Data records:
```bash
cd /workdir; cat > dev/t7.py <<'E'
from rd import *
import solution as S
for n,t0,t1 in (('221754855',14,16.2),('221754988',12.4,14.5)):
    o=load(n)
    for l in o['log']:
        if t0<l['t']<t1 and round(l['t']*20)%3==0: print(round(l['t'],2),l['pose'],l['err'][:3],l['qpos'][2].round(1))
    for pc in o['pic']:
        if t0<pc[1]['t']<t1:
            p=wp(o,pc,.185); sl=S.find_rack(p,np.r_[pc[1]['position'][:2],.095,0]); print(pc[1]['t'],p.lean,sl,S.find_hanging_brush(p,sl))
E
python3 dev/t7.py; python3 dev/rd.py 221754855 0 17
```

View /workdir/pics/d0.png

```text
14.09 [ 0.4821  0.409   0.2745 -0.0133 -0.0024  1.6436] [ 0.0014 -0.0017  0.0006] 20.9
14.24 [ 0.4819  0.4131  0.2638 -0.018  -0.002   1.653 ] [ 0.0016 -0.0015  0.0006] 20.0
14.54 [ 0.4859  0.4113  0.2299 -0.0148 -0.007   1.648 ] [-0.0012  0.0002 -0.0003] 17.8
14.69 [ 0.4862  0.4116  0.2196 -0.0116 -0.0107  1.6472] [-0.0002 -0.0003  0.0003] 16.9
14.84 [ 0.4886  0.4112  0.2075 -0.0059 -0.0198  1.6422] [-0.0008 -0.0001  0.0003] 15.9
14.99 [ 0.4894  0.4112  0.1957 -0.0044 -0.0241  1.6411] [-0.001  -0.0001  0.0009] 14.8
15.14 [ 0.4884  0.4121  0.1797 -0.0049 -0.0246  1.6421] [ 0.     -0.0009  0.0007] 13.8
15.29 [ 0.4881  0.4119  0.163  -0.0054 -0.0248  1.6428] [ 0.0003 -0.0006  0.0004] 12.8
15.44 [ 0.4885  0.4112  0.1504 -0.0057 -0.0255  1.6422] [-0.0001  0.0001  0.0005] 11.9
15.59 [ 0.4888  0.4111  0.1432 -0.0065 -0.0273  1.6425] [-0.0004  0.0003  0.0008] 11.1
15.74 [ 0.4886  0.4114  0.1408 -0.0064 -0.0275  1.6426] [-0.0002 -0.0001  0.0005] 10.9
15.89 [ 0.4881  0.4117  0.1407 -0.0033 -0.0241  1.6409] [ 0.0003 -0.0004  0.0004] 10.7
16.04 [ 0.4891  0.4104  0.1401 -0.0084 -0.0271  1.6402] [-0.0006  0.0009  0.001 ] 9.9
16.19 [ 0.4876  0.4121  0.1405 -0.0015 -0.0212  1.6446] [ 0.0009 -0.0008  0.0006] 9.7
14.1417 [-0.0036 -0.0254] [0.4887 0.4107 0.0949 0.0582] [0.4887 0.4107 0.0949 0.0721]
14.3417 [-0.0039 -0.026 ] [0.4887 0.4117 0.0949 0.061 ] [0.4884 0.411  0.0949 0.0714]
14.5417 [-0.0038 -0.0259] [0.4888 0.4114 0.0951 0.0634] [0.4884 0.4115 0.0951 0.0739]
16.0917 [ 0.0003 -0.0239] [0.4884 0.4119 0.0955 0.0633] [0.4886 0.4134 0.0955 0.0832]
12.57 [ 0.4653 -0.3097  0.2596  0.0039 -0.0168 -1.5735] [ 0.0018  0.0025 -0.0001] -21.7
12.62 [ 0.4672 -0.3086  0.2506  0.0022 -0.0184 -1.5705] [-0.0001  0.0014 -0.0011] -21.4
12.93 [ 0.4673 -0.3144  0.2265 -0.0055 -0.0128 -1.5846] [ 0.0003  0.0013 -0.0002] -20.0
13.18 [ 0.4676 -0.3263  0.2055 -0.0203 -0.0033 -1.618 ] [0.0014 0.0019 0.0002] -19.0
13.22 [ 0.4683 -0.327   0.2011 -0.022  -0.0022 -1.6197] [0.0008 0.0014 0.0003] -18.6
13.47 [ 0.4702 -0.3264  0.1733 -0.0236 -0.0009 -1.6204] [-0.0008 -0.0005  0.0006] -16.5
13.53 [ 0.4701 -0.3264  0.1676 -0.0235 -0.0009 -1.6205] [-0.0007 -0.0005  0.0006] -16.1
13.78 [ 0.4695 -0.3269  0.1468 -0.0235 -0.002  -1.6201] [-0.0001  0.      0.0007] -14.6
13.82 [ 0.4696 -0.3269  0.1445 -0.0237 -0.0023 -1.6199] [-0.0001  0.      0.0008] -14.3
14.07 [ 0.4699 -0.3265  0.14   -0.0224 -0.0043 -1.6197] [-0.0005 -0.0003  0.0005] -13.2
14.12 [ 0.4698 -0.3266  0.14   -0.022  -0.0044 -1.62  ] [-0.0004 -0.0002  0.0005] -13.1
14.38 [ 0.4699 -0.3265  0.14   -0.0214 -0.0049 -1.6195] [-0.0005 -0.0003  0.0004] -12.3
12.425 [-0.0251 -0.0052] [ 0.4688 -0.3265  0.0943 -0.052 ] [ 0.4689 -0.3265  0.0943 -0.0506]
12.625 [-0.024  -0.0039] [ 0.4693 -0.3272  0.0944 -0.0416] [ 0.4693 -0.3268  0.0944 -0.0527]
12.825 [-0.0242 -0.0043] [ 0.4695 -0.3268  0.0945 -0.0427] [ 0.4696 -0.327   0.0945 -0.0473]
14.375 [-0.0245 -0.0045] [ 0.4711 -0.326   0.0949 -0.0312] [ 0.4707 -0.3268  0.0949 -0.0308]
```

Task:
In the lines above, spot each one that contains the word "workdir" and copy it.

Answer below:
cd /workdir; cat > dev/t7.py <<'E'
View /workdir/pics/d0.png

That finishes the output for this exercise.